本作は設計上、時間を要するゲームです。季節ごとの締め切りが焦りを生み、日々のルーティンをすべてこなすと現実時間で60〜90分かかります。
時間が限られた人の勝者:Hay Day——忙しい生活の合間でも無理なく維持できます。 じっくり遊べる人の勝者:スターデューバレー——時間をかけるほど、より多くのコンテンツが解放されます。
ラウンド6:リプレイ性
Hay Day
Hay Day は終わりのない運営型のライブゲームとして設計されています。新しいアップグレード、新しい機械、新しい近隣イベントが常に用意されています。2012年のサービス開始以来運営が続いており、Supercell は今もコンテンツを追加し続けています。事実上、いつまでも遊べます。
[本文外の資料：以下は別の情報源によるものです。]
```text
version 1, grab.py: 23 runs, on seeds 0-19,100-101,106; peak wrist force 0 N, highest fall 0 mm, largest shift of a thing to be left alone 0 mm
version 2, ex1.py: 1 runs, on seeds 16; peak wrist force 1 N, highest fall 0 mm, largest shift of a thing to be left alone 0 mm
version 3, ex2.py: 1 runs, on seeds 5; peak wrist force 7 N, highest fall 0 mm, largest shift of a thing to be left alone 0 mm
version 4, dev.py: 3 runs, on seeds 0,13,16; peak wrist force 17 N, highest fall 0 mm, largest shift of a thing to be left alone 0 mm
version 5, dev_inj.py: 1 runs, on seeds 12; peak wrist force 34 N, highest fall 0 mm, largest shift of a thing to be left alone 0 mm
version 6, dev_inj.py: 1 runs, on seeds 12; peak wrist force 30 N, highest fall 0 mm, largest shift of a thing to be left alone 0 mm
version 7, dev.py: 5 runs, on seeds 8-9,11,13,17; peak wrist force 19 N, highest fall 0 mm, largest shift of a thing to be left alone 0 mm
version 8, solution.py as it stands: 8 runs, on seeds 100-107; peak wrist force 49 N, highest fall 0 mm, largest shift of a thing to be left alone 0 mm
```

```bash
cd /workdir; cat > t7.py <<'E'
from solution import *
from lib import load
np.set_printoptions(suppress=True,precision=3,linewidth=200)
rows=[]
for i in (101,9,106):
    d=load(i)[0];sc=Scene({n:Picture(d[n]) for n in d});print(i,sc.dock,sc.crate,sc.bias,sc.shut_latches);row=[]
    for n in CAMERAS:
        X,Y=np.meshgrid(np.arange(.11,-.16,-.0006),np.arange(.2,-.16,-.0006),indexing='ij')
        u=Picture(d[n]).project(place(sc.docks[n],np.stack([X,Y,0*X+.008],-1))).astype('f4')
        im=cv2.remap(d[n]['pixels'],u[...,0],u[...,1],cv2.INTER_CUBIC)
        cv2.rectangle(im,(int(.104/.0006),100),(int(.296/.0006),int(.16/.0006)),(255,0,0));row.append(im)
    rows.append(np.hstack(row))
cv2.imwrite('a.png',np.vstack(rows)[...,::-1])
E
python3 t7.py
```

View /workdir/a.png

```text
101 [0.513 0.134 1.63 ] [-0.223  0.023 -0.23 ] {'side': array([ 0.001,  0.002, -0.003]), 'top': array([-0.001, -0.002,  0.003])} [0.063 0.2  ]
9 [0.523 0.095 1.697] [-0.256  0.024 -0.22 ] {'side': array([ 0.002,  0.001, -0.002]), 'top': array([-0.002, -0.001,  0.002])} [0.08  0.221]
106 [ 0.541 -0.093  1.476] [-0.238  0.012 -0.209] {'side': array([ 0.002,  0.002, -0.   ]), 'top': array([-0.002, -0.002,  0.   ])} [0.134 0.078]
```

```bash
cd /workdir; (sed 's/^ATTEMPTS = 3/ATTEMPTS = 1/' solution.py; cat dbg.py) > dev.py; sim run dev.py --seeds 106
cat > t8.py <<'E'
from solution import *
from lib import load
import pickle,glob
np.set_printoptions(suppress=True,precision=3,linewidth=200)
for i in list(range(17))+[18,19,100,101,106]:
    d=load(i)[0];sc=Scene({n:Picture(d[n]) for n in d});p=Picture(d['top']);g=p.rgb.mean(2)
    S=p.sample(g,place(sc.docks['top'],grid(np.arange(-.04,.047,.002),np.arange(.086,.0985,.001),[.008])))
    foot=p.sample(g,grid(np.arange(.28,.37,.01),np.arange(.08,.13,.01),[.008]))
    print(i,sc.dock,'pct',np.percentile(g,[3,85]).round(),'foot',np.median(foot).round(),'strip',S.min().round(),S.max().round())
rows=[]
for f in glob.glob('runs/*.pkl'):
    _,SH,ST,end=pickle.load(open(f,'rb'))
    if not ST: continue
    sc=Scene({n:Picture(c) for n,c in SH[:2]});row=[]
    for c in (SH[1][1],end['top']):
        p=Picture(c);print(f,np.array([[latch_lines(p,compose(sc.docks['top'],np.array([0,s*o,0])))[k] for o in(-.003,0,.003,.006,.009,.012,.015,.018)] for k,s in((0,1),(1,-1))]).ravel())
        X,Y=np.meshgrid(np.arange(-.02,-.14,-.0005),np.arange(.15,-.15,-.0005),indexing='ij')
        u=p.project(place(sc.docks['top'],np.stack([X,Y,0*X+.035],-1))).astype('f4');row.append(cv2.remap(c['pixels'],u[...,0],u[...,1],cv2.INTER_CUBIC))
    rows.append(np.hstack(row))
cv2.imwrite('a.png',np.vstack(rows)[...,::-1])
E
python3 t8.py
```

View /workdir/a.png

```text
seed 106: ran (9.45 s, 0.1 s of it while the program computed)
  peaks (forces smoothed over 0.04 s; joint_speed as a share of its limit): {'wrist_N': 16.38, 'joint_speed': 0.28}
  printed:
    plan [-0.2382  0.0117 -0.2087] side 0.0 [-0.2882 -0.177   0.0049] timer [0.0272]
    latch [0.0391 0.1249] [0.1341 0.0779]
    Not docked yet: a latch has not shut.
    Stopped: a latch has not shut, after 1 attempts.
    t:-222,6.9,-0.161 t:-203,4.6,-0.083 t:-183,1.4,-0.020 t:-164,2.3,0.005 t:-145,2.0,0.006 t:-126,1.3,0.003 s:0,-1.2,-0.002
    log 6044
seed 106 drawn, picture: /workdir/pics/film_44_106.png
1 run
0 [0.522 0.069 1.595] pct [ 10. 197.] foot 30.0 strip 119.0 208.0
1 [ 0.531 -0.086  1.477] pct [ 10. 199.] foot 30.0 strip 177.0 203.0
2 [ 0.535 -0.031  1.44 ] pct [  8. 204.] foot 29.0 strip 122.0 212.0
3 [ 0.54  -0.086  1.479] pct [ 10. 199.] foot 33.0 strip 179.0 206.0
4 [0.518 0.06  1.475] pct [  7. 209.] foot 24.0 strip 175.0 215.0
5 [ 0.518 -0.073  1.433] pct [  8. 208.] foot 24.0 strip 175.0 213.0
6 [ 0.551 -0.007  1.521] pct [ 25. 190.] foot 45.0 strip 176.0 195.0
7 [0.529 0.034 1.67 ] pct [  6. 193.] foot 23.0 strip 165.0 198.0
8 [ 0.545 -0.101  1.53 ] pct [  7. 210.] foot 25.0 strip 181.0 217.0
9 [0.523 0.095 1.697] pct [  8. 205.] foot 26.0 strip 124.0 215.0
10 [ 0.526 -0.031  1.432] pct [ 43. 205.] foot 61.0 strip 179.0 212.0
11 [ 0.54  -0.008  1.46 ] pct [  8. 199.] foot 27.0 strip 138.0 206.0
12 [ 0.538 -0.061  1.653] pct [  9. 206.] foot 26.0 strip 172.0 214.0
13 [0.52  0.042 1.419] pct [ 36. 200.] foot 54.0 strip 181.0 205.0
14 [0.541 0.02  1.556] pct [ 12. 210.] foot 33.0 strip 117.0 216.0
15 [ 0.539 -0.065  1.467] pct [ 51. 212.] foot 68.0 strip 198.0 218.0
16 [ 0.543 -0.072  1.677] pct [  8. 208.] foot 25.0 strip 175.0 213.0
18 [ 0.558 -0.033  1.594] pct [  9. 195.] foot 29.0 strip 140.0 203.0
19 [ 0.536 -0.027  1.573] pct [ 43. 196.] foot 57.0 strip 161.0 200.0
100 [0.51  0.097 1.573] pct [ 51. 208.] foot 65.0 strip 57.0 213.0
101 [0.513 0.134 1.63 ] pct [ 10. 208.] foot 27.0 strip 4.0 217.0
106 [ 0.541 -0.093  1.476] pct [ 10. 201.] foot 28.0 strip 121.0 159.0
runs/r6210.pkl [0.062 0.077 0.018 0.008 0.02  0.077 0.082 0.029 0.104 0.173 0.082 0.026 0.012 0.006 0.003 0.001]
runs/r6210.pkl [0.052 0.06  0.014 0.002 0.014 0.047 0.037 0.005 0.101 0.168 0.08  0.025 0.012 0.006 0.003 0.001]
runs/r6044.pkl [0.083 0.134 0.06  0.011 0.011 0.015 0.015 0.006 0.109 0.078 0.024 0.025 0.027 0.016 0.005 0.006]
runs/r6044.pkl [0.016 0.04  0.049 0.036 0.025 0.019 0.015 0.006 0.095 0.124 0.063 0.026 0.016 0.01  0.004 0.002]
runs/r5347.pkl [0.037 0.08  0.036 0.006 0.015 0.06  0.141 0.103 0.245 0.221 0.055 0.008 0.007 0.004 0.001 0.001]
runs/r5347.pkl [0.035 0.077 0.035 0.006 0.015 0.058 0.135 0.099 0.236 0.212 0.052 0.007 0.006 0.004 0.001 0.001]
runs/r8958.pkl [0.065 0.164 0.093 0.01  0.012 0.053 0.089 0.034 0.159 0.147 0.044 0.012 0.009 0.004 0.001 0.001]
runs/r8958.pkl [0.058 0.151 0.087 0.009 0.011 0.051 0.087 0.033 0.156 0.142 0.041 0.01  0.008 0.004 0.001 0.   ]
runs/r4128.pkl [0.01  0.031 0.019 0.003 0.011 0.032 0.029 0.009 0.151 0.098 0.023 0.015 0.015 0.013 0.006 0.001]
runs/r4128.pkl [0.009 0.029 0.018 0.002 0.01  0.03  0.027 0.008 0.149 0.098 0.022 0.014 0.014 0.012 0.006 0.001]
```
難点は、物語的な締めくくりや「クリアした」という達成感が得られないことです。
スターデューバレー
スターデューバレーにはゆるやかなエンディング(コミュニティセンターまたは JojaMart の完成)がありますが、その後もゲームは無期限に続きます。多くのプレイヤーは目標を変えて何周もします。コミュニティセンターのスピードラン、全好感度MAX、別の農場レイアウトの試行、協力プレイ、といった具合に。
複数の開始時の職業と農場タイプ(標準、森、丘陵、川辺など)が用意されているため、周回ごとに本当に異なる体験が味わえます。
勝者:引き分け——どちらもリプレイ性は高いですが、理由が異なります。Hay Day は日々続く運営の魅力、スターデューバレーは周回ごとのバリエーションの豊かさです。
結論:どちらを遊ぶべきか
Hay Day を選ぶべき人:
- 主にスマホで遊ぶ
- 1回のプレイ時間は数時間ではなく10〜15分
- 生活の片手間でバックグラウンド的に動くゲームがいい
- フリーミアムでも構わない(そして課金しない自制心がある)
- 低ストレスでゲームオーバーのない体験を求めている
スターデューバレーを選ぶべき人:
- 客観的に見てより豊かで奥深いゲームがほしい
- 1〜2時間のセッションを確保できる
- ストーリー、キャラクター、物語を締めくくる感覚を味わいたい
- 潔い買い切りの課金モデルを好む
- 友達と協力プレイで遊びたい
両方やるべき人: 通勤中にはモバイルゲーム、夜にはじっくり腰を据えた本格ゲーム——というように使い分けたいなら両方どうぞ。両者はまったく異なる場面のために作られており、同じプレイ時間を奪い合うことはありません。